Well after Kissinger’s power-wielding days under Nixon and Gerald Ford, he continued to advise presidents and other leaders wanting to tap his expertise.

These meetings were rarely publicized. They remind me of the old Washington etiquette, particularly in matters of foreign policy, that laid partisan concerns to the side and welcomed input from D.C. elders who could call upon stores of knowledge gained only from years of experience.

Some of Kissinger’s hottest controversies can be traced back to his career-long embrace of “realpolitik,” the “realist” school of foreign policy associated with Austrian statesman Klemens von Metternich, who also figured prominently in Kissinger’s Harvard Ph.D. dissertation. Known for putting together the post-Napoleonic order in Europe, Metternich’s philosophy held that peace is best achieved by balancing the interests of great states against given circumstances rather than strictly following moral, ethical or ideological premises.

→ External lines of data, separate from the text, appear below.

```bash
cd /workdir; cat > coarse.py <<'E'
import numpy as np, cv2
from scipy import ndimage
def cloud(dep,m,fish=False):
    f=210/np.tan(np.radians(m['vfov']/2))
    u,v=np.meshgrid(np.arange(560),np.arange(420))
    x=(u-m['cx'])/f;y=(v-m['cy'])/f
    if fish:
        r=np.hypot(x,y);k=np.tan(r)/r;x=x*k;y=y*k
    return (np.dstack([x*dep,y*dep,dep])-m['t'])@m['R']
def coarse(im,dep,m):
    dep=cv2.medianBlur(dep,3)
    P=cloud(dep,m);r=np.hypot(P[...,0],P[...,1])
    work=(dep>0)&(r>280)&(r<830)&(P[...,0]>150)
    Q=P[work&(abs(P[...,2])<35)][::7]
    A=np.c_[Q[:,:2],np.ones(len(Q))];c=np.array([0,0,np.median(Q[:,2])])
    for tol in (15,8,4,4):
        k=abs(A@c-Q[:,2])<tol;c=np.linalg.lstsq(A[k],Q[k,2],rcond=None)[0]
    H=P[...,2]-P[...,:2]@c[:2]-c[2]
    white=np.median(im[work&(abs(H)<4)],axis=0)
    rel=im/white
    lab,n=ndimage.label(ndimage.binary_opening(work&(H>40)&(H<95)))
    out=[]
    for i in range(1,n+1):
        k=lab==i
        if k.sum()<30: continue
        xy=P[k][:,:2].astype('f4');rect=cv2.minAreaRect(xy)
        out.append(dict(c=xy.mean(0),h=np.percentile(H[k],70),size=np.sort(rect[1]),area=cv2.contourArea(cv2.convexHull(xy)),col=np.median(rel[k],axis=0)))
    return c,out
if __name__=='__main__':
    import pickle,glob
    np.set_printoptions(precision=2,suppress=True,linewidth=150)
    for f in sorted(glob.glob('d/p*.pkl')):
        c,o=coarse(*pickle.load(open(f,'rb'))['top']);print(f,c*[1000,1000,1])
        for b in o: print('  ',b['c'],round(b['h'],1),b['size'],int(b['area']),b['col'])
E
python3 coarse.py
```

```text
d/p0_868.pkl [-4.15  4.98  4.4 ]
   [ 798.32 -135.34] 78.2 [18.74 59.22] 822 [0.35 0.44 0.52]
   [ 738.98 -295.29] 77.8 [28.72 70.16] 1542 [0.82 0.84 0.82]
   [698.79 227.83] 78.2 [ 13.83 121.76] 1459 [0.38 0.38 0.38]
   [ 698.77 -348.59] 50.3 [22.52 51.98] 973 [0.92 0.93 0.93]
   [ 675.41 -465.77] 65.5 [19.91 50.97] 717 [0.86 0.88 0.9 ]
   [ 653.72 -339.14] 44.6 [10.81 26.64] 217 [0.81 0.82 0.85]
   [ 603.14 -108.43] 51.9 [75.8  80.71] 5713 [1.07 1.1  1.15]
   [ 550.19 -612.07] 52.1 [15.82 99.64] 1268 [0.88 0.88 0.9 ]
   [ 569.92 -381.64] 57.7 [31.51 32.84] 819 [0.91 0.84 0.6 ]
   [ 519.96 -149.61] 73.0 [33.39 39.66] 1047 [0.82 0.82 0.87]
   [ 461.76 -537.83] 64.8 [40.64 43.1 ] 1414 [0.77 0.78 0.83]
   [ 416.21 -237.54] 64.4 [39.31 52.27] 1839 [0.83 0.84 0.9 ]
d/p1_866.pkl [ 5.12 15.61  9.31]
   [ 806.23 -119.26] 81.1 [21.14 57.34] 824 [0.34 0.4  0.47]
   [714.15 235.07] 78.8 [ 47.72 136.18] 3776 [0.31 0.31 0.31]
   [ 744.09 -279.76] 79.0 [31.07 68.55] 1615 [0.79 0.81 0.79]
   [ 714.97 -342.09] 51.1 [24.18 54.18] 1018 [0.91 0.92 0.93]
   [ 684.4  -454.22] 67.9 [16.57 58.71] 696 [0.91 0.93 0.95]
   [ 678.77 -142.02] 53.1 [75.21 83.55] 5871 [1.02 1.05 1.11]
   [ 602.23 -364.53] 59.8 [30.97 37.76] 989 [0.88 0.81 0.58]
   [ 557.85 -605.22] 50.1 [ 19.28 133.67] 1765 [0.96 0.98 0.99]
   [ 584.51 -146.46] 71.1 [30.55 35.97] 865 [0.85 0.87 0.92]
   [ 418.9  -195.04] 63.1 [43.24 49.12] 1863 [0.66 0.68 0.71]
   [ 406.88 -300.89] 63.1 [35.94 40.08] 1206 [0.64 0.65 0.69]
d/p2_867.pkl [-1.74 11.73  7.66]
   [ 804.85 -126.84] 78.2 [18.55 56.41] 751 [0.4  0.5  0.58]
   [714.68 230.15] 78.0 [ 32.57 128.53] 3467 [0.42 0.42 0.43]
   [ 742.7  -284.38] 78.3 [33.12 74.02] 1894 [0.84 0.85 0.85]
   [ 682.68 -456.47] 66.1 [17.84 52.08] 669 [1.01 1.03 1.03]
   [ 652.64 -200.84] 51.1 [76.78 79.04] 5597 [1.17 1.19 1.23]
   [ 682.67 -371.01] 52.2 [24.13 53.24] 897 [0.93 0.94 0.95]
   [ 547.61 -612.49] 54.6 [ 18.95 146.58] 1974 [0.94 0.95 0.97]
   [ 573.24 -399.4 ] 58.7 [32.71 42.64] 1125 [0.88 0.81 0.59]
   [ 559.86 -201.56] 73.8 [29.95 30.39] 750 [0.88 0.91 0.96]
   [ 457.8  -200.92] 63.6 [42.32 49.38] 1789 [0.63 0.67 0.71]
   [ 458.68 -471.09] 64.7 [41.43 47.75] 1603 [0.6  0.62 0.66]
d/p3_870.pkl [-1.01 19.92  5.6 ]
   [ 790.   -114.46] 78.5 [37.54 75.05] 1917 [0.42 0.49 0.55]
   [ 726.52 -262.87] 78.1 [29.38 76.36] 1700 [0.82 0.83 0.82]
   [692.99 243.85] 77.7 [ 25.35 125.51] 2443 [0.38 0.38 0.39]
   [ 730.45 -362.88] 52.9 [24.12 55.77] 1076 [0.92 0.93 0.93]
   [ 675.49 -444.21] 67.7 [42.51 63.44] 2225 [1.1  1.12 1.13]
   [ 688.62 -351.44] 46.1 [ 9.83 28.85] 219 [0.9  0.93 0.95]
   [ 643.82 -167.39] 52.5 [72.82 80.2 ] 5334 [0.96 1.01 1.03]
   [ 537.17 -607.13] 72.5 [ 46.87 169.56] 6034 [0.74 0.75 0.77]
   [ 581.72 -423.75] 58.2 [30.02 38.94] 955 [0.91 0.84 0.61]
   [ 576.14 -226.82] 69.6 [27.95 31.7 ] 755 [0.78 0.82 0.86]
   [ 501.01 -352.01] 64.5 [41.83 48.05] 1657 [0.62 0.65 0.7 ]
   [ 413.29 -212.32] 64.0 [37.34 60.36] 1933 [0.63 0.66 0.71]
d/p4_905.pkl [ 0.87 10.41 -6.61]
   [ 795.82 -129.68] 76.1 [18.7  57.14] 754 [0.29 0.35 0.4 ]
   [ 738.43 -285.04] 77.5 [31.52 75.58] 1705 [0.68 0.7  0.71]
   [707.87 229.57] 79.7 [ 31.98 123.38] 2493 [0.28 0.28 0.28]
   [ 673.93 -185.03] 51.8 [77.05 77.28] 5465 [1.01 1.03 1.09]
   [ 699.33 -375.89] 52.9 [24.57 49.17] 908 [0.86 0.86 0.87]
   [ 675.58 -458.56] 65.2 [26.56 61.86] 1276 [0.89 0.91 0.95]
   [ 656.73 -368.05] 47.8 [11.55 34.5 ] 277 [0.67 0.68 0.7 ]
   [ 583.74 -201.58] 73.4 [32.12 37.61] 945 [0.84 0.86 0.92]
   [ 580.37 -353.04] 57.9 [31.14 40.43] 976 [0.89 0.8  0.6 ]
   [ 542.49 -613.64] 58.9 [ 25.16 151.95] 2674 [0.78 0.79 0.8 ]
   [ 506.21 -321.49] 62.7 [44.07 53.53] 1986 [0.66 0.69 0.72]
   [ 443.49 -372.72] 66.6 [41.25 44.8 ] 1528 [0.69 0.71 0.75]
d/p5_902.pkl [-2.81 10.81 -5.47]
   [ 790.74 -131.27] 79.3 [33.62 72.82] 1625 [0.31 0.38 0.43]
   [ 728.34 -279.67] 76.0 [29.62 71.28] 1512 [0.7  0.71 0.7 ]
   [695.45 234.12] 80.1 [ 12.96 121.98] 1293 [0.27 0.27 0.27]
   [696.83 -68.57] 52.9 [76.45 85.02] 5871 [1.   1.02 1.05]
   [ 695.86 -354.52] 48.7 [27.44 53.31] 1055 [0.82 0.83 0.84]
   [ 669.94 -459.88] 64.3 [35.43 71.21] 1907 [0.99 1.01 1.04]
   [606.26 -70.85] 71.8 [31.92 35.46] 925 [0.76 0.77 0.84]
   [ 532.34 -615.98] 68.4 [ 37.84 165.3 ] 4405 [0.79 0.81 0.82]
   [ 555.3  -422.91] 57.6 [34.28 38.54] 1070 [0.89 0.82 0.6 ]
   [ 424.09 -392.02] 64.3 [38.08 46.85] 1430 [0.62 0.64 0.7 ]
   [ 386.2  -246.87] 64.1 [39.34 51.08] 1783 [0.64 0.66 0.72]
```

No, this position does not necessarily please those of us who continue to respect moral, ethical and even ideological considerations, depending on the ideology. However, it does appeal to those desiring a good deal, the presumed goal of any negotiation, whether you’re buying a new car or seeking to resolve a world conflict.

As much as Kissinger enjoyed the reputation of a respected elder statesman in his sunset years — giving speeches, offering advice and managing a lucrative global consulting business — he continued to find himself dogged by critics who shared Bourdain’s outrage. Irreverent British writer Christopher Hitchens, who died in 2011, famously published his case against the master diplomat in a 2001 book, “The Trial of Henry Kissinger.” But even Hitchens, in my view, seems to make more of a moral case than a legal one for holding Kissinger accountable.

In the end, coming to terms with Kissinger’s legacy means choosing: Should morality have any bearing on how a world power behaves in bare-knuckled global affairs? How you decide that question likely will determine how you view Henry Kissinger.